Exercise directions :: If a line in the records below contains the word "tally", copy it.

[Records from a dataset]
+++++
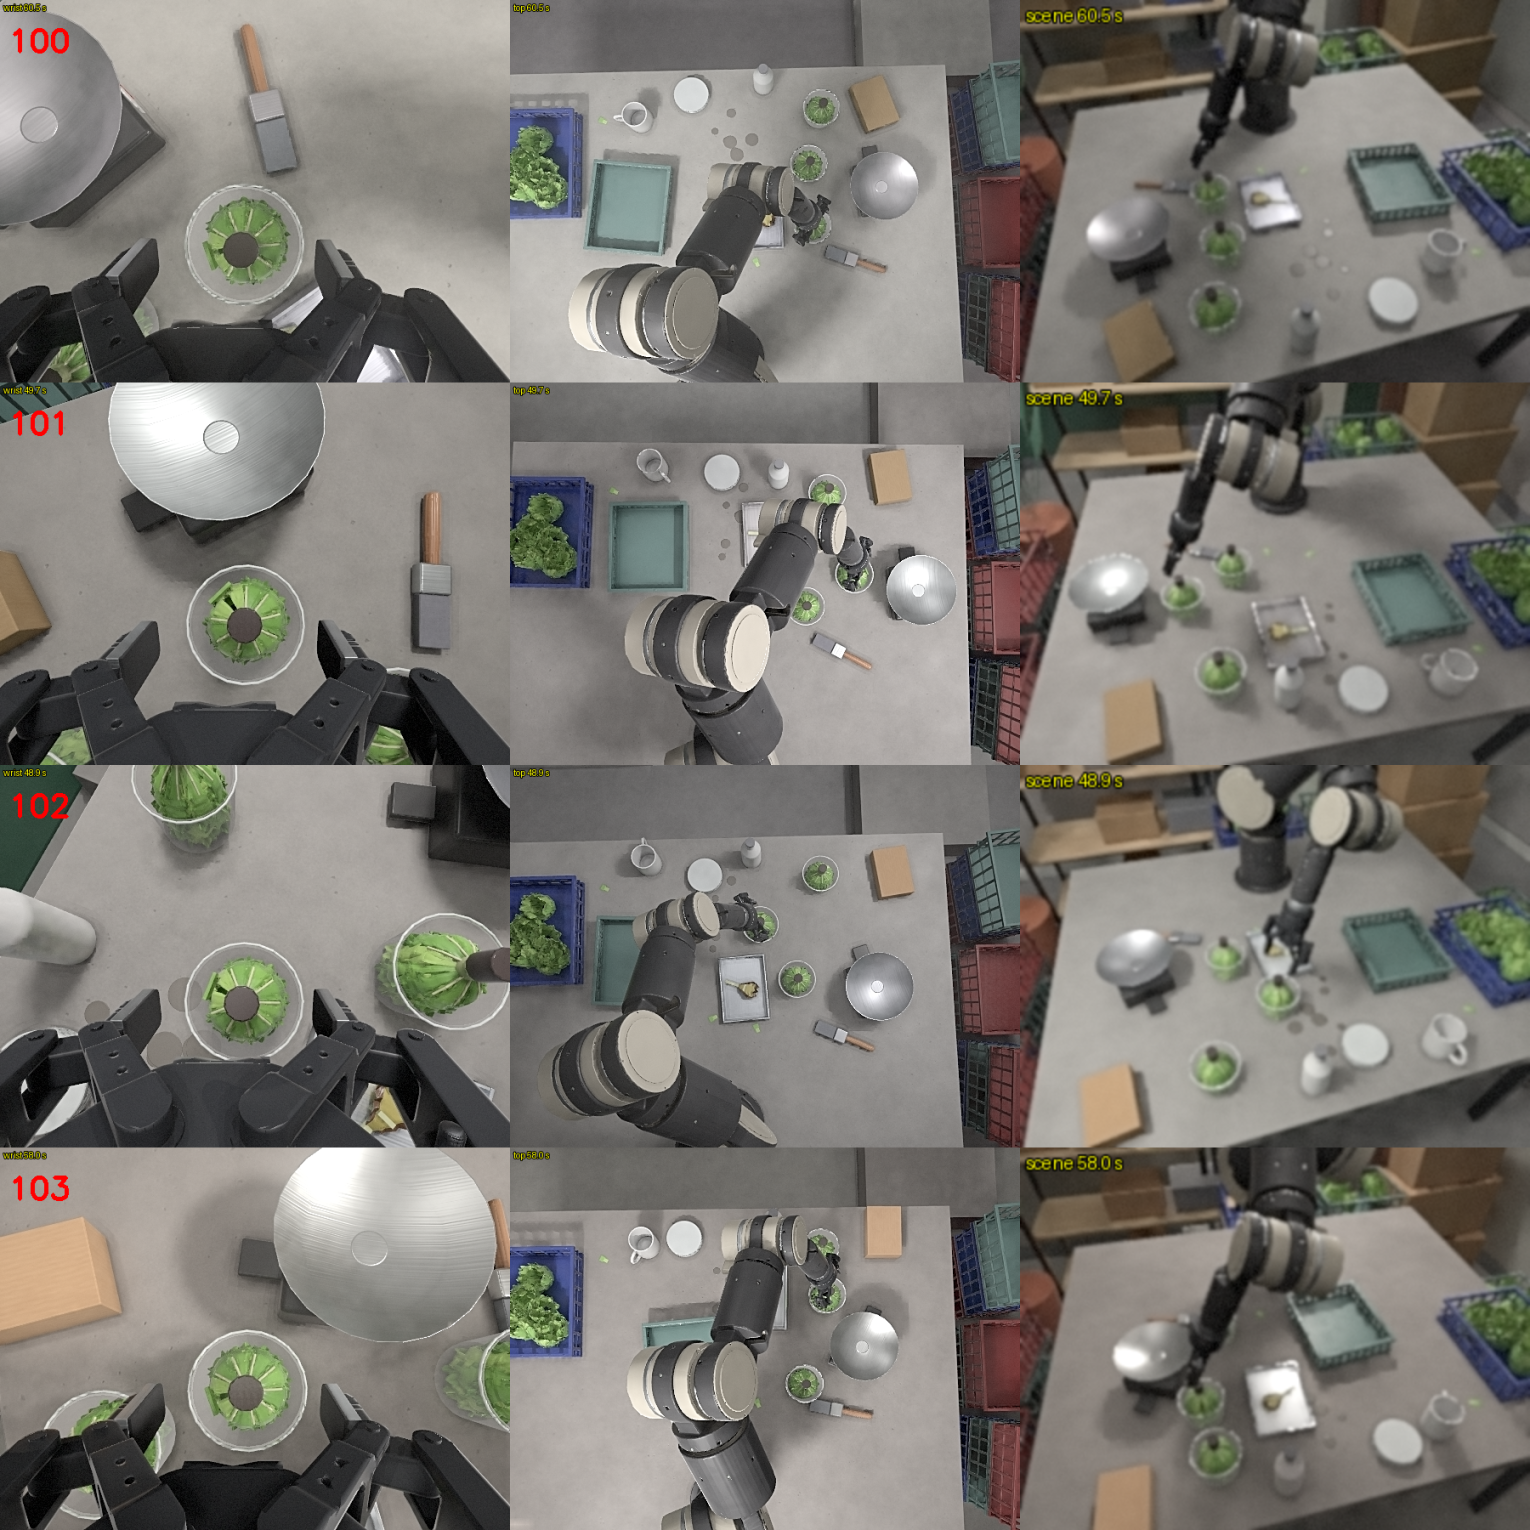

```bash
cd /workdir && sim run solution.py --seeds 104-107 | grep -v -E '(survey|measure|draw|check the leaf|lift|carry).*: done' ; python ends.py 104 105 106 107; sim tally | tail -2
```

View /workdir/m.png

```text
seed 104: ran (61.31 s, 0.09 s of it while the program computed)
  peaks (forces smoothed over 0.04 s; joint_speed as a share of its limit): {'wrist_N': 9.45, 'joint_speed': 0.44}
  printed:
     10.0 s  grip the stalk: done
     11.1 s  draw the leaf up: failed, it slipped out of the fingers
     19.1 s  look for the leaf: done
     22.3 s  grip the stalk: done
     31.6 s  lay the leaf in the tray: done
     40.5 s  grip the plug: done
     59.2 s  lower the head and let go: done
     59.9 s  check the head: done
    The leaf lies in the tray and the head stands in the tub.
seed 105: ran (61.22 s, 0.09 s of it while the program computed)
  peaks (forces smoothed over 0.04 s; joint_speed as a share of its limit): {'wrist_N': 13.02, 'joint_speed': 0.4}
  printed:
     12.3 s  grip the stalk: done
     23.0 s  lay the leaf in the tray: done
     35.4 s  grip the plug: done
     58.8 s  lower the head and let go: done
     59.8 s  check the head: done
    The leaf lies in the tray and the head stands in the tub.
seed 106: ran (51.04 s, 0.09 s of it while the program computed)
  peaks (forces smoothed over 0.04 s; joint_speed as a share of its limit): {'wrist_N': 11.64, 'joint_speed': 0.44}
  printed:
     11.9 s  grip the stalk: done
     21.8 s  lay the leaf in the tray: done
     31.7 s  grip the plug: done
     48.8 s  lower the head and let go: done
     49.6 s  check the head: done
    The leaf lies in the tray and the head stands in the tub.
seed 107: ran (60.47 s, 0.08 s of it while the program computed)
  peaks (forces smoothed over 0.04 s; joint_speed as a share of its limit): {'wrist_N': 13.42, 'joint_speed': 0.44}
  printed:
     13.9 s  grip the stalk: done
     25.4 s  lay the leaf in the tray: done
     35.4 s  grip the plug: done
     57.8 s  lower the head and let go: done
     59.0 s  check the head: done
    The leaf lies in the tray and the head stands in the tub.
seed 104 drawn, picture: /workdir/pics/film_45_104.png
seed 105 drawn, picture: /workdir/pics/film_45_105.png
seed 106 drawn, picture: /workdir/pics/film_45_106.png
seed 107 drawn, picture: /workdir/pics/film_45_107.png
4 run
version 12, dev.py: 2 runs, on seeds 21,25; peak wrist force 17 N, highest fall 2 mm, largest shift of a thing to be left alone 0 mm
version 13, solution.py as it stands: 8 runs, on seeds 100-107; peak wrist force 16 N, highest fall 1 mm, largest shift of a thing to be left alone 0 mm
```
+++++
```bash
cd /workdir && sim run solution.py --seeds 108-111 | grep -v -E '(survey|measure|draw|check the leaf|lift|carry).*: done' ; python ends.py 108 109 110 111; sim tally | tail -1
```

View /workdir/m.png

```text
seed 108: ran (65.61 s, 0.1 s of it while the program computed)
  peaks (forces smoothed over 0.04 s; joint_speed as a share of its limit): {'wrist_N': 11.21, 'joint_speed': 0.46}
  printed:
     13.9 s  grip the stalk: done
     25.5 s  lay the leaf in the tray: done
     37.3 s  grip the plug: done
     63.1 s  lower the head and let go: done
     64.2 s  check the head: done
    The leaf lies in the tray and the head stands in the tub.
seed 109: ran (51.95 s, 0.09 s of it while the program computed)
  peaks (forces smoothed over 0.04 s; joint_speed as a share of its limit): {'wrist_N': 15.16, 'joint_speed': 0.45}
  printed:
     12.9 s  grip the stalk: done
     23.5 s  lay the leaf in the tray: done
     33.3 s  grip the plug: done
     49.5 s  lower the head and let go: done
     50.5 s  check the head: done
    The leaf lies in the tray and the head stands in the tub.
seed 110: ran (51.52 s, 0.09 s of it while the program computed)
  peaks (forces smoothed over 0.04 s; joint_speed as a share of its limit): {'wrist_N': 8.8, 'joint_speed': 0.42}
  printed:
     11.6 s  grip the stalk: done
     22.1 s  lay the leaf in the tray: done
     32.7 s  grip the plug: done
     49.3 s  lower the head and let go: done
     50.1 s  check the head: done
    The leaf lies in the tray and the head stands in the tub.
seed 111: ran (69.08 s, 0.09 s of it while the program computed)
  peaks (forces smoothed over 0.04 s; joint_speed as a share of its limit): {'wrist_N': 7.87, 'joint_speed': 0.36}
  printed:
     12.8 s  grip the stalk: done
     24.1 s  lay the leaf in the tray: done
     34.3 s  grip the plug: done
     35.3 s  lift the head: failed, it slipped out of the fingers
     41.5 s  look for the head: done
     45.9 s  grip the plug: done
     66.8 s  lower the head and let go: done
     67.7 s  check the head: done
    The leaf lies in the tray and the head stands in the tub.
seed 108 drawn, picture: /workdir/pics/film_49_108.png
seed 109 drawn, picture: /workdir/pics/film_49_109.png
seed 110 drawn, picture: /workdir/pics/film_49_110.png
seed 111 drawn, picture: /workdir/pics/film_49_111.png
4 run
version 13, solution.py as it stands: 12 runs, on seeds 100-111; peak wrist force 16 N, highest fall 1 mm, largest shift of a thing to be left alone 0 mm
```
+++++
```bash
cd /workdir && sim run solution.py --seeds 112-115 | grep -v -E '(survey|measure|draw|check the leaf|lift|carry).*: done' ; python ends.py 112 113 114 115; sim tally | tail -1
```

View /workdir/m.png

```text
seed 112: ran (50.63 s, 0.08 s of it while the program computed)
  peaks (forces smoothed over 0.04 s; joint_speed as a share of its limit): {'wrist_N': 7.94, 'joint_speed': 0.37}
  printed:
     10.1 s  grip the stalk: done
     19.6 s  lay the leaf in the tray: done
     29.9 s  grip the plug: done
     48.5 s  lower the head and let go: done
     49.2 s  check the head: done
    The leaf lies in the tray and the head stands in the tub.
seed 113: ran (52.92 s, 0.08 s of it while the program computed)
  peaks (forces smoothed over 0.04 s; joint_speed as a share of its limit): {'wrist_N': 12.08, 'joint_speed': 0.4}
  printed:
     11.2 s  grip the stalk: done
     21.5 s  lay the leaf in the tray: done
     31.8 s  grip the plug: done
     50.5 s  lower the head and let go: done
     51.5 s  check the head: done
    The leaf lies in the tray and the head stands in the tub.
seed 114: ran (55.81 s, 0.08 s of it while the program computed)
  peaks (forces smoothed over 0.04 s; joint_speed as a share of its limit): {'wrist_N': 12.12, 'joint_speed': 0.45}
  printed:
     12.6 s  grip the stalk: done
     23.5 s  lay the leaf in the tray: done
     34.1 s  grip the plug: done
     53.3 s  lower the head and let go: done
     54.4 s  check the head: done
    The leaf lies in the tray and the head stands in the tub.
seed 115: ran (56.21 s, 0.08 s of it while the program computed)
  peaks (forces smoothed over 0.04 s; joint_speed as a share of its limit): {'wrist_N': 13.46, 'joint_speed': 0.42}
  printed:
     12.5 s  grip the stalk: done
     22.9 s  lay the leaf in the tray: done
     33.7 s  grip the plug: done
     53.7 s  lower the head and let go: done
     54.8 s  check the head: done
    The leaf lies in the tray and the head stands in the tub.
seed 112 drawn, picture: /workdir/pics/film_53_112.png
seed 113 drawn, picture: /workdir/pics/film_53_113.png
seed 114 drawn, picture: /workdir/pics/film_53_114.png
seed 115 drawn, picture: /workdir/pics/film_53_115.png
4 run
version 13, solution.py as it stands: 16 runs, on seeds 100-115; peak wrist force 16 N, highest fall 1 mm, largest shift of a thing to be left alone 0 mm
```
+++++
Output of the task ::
cd /workdir && sim run solution.py --seeds 104-107 | grep -v -E '(survey|measure|draw|check the leaf|lift|carry).*: done' ; python ends.py 104 105 106 107; sim tally | tail -2
cd /workdir && sim run solution.py --seeds 108-111 | grep -v -E '(survey|measure|draw|check the leaf|lift|carry).*: done' ; python ends.py 108 109 110 111; sim tally | tail -1
cd /workdir && sim run solution.py --seeds 112-115 | grep -v -E '(survey|measure|draw|check the leaf|lift|carry).*: done' ; python ends.py 112 113 114 115; sim tally | tail -1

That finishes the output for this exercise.